Ha richiesto che venga accertata «la violenza, la profondità e le modalità con cui è stato inferto il colpo, perché ogni colpo ci può dire qual è l’atteggiamento psicologico del soggetto, cioè l’efferatezza, se è stato un colpo inferto con violenza, componente che aggancia un aspetto importante dal punto di vista tecnico, che è la contestazione di una condotta di maggiore rilievo rispetto a una persona che infligge un colpo in modo normale».



IL PAPÀ DI CHIARA “DEMONI? NON CI CREDO”

L’assassino ha dichiarato anche che Chiara Gualzetti avrebbe nutrito nei suoi confronti un interesse che lo infastidiva e ha riferito di un messaggio in cui la ragazza diceva che se fosse morta non sarebbe mancata a nessuno, quindi il killer si sarebbe offerto di darle una mano. Ma il padre di Chiara non crede alla versione su voci e demoni. «Lo conosco il ragazzo, ha fatto uno stage con me (come elettricista, ndr): non ha mai dimostrato demoni, sarà forse uno dei primi alibi che si sta creando. Io non vorrei che mia figlia fosse morta per niente e che non abbia giustizia». Vincenzo Gualzetti ha voluto ringraziare tutti coloro che hanno collaborato alle ricerche della figlia Chiara, trovata il giorno dopo la sua scomparsa. L’uomo è affranto: «Diciassette anni fa ho lasciato Napoli con mia moglie perché mia figlia nascesse qui, volevo crescesse in un posto sicuro per il suo futuro e ora non mi rimane niente: lei non ha più futuro e io non ho nessun futuro senza di lei». Lo zio della ragazza si è lasciato sfuggire qualcosa in più, come riportato da Il Giorno: «È venuto a prenderla e sono saliti insieme. Chiara ha detto “dieci minuti e torno”. Si è allontanata con l’omicida e questo dimostra la fiducia che lei riponeva nelle persone: si è fidata di chi non doveva».



“IL RAGAZZO SI TAGLIAVA LE BRACCIA COL TEMPERINO”

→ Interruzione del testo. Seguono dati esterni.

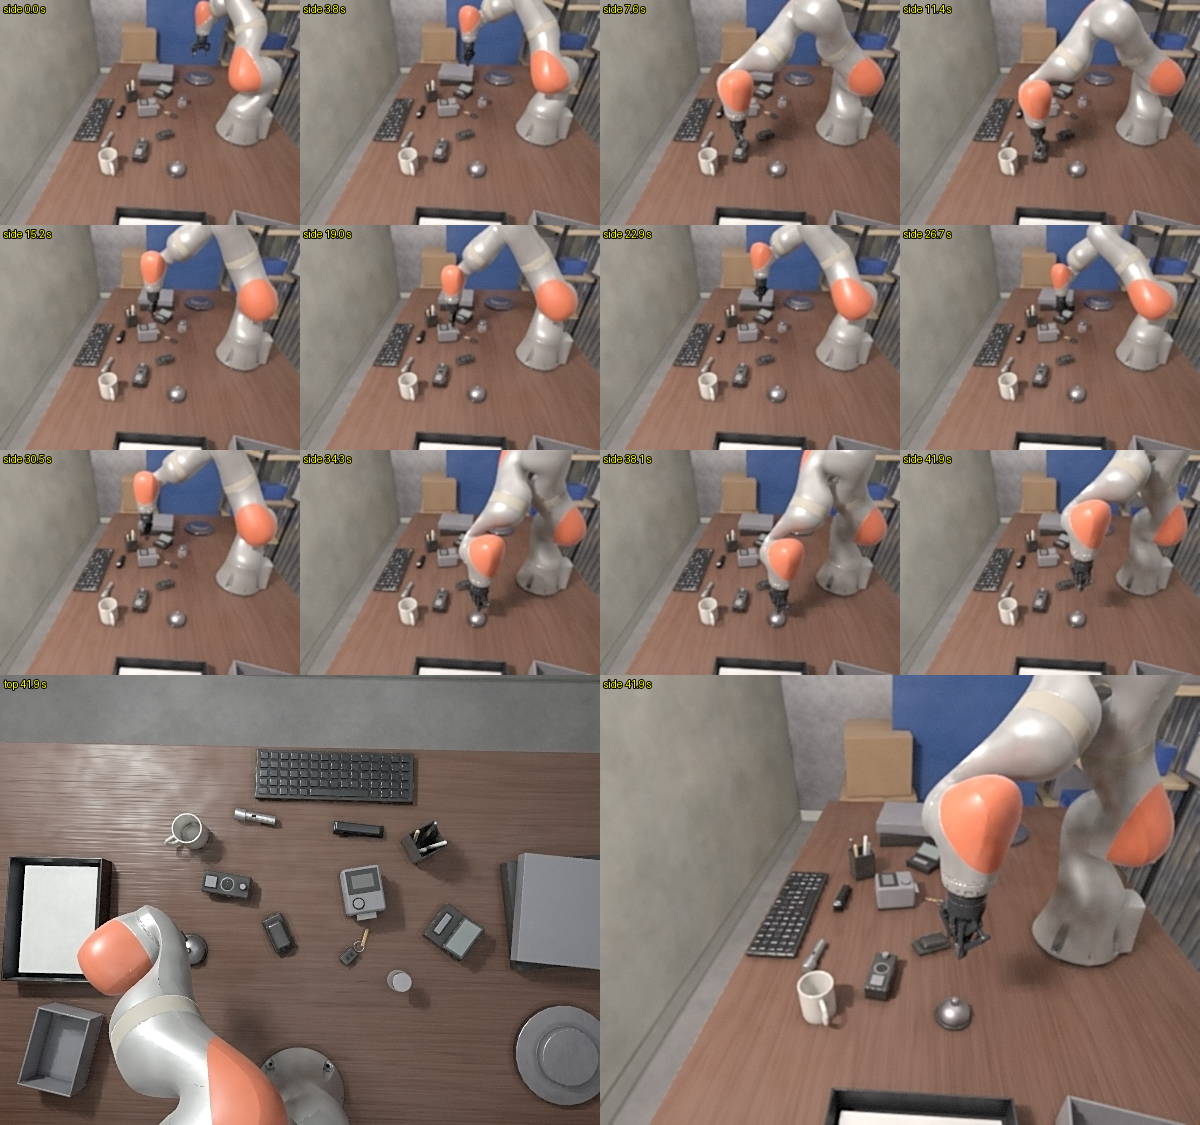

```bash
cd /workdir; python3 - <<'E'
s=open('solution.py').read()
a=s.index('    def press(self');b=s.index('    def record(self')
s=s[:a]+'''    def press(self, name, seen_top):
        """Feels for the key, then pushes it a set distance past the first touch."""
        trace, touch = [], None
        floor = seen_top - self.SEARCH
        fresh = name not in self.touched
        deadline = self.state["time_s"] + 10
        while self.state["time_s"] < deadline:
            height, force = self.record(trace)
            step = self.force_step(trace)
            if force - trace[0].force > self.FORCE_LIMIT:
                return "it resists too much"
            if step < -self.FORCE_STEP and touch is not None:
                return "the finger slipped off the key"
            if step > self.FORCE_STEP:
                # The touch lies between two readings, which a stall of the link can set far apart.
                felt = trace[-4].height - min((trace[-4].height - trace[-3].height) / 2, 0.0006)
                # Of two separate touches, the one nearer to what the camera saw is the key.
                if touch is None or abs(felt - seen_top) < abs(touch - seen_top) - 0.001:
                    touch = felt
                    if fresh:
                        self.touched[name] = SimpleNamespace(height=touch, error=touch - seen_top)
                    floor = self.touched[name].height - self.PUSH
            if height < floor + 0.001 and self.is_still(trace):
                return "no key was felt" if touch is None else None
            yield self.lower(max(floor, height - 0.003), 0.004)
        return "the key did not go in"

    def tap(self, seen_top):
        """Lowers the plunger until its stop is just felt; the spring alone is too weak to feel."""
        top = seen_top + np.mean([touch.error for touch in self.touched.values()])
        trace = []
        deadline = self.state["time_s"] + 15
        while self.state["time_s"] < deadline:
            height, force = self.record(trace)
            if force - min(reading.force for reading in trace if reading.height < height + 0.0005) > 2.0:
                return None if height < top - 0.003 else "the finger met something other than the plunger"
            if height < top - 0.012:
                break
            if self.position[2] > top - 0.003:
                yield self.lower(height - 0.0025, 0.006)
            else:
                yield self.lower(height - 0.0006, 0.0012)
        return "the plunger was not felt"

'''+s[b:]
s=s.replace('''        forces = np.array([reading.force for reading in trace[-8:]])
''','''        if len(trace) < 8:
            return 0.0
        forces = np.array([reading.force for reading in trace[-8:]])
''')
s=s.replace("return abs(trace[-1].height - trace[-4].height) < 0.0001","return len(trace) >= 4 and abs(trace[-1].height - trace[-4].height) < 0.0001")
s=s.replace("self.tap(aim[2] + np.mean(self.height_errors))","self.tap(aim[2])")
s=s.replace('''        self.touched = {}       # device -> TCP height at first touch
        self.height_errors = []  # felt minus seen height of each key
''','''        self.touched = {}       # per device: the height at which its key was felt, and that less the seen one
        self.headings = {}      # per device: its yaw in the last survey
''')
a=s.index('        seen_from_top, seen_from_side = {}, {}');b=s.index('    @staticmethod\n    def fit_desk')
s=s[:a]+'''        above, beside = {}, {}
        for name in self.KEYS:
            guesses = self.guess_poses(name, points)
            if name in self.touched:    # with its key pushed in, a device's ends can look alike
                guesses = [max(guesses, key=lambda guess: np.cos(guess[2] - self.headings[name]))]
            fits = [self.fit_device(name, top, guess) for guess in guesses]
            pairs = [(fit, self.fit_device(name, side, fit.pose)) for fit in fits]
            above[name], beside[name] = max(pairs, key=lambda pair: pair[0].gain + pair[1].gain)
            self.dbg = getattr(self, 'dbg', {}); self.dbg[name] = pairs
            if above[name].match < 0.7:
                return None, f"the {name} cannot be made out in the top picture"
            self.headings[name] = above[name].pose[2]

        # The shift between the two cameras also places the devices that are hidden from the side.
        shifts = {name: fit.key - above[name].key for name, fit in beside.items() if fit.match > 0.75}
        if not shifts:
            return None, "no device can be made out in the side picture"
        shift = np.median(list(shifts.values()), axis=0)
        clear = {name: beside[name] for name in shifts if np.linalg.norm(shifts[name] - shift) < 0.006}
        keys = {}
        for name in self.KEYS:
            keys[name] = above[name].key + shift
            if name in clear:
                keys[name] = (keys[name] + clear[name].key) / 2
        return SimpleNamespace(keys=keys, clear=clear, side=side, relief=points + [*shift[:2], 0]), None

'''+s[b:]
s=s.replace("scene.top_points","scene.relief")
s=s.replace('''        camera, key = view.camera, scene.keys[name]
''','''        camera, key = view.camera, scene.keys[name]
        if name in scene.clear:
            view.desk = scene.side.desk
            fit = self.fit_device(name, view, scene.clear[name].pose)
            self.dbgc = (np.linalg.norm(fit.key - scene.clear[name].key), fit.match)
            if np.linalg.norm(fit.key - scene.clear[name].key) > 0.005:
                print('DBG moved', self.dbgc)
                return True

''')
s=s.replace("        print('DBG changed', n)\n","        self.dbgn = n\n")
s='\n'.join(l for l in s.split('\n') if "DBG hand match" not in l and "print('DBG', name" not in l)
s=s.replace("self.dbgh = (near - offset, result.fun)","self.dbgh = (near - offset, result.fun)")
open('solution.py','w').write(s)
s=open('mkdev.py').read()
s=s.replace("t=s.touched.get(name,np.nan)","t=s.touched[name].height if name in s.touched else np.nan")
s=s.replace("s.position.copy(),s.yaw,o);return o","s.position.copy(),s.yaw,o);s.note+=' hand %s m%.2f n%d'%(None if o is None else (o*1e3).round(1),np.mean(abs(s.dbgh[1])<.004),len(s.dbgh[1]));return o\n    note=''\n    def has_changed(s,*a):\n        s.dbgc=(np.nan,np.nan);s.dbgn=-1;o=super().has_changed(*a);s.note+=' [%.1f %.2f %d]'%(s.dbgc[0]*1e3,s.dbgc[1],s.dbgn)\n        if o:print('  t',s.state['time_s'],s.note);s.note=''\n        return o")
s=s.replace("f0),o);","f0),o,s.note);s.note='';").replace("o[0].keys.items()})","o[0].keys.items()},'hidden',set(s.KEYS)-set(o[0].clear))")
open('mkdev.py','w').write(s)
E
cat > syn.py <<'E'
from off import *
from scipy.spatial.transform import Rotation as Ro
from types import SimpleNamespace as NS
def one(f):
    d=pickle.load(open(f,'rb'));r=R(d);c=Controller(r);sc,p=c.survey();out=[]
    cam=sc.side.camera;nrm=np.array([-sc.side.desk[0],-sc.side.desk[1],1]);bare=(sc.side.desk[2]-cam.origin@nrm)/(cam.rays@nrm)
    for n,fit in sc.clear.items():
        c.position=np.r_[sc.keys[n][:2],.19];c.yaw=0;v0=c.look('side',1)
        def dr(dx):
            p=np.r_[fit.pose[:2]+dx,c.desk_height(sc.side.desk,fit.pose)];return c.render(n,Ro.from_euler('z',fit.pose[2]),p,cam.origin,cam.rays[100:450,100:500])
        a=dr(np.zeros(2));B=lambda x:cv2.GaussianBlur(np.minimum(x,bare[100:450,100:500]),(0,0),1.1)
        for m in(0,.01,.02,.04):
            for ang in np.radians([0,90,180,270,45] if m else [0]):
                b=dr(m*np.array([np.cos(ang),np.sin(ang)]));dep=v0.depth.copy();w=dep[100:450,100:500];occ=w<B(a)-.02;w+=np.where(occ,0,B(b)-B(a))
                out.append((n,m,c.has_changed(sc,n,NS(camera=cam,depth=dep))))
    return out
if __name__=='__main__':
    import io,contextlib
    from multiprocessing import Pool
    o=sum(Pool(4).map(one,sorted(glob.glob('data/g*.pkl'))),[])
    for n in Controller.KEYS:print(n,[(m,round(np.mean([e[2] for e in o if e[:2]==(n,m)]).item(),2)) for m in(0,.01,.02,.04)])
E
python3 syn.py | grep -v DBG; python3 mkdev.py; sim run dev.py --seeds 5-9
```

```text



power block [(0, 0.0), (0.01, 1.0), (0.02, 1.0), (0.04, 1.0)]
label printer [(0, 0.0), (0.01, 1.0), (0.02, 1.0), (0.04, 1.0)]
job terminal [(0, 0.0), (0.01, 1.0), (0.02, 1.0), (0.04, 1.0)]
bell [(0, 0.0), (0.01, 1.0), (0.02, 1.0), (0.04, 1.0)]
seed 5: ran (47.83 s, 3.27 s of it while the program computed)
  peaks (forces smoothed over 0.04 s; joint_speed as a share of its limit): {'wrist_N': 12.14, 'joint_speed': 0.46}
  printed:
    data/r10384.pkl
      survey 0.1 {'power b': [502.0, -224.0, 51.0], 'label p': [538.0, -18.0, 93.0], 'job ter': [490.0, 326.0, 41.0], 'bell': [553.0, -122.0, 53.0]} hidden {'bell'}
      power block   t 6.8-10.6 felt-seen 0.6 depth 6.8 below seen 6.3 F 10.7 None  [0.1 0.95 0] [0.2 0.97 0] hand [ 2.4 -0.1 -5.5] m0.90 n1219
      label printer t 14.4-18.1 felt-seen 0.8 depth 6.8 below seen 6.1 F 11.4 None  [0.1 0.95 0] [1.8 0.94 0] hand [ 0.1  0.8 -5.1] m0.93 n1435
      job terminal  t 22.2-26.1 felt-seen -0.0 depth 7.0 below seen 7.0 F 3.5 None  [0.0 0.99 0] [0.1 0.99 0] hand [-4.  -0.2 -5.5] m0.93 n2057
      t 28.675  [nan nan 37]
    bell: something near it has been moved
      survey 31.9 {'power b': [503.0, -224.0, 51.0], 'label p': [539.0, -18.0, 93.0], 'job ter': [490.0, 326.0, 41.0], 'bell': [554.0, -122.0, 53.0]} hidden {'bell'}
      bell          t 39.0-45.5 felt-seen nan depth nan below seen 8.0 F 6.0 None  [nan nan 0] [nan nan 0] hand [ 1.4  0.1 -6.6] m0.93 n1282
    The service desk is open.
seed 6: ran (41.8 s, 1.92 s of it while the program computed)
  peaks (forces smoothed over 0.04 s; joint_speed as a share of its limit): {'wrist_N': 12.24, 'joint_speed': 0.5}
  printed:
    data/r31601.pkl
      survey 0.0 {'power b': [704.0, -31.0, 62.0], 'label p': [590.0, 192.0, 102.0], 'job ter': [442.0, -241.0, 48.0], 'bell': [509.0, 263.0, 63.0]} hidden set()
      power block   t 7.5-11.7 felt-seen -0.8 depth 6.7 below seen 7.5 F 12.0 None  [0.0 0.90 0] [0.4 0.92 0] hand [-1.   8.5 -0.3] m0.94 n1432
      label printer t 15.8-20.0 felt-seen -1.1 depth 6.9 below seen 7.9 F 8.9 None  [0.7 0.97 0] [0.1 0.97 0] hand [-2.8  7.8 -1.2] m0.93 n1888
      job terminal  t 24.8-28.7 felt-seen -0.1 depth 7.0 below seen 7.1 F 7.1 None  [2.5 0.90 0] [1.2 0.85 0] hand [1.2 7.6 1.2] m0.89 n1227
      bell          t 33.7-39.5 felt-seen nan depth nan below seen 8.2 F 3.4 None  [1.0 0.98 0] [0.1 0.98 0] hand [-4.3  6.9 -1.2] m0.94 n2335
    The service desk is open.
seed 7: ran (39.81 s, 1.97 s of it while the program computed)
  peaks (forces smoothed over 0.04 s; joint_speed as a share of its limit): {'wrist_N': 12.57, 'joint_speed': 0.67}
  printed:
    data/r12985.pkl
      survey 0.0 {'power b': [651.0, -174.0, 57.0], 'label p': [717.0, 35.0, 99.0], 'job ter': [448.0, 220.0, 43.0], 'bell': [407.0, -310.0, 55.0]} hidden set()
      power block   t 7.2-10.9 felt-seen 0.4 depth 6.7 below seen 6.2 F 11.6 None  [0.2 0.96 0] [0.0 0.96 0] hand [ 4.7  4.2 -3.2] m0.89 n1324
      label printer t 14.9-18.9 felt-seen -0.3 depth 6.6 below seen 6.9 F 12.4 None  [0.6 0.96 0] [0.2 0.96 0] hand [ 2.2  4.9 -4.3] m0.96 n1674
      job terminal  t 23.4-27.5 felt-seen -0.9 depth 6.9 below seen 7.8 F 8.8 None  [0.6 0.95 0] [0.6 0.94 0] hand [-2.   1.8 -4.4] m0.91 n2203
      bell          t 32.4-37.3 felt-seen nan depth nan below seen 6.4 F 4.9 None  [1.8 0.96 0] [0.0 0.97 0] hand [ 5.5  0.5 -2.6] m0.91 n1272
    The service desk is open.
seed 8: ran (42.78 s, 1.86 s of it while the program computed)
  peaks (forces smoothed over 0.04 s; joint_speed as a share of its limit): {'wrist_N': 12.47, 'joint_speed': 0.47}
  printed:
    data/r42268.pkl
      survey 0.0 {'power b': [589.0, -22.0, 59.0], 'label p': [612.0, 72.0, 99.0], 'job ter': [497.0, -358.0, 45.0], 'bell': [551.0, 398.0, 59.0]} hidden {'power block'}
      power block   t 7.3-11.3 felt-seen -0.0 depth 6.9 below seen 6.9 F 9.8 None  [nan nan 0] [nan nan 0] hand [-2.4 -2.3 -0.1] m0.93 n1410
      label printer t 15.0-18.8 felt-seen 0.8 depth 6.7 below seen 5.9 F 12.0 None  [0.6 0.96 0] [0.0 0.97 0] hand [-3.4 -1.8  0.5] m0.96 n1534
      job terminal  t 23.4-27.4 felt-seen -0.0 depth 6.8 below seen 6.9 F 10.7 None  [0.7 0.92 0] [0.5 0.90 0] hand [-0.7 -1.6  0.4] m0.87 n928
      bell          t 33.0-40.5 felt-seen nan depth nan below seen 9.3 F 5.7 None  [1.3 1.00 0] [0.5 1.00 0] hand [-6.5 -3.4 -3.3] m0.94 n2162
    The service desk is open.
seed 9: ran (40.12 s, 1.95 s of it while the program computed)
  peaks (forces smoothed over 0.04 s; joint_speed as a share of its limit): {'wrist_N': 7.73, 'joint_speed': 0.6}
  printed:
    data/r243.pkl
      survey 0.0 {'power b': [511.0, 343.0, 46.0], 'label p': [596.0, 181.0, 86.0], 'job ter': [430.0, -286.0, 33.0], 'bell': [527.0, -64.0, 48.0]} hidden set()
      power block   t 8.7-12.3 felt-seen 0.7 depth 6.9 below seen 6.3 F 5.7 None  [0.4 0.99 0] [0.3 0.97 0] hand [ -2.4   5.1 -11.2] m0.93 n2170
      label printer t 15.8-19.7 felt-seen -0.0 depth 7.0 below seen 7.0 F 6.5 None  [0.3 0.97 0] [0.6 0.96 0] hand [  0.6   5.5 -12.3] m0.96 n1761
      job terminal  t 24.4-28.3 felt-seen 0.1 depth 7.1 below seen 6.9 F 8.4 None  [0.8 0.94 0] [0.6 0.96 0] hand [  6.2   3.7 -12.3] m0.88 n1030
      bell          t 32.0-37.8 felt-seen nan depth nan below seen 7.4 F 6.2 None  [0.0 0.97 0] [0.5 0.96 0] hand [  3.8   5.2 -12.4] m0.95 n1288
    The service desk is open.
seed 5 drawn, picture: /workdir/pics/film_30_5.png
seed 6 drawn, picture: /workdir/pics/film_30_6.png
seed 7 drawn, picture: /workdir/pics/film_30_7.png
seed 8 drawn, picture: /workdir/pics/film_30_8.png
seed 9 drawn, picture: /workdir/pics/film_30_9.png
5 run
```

Secondo la ricostruzione degli inquirenti, domenica mattina alle 10 si sono incontrati, infatti la telecamera sulla casa della famiglia li ha inquadrati. Poi sono andati verso i sentieri che salgono verso l’Abbazia di Monteveglio, dove Chiara Gualzetti è stata trovata morta il giorno dopo. Lui si era portato il coltello da casa, dopo averla ammazzata ha cancellato le ultime chat. Ai carabinieri, che hanno trovato anche i vestiti sporchi di sangue, ha consegnato le scarpe calzate quel giorno e li ha portati nel punto esatto in cui ha lanciato il telefono di Chiara nel fiume. Secondo una professoressa del ragazzo soffriva la separazione dei genitori. «Si tagliava le braccia con il temperino, aveva attacchi di rabbia e non voleva studiare». Sostiene inoltre, come riportato da La Stampa, che avesse bisogno di cure. Il ragazzo aveva abbandonato la scuola e i servizi sociali lo seguivano per le condizioni di estrema povertà della sua famiglia. C’erano stati anche incontri con uno psicologo. «È stata una confessione apatica», ha affermato un investigatore che ha assistito all’interrogatorio. «Il ragazzo non ha detto nulla per cercare di difendersi. Non sembrava uno che voleva fare il pazzo, sembrava un ragazzo squilibrato».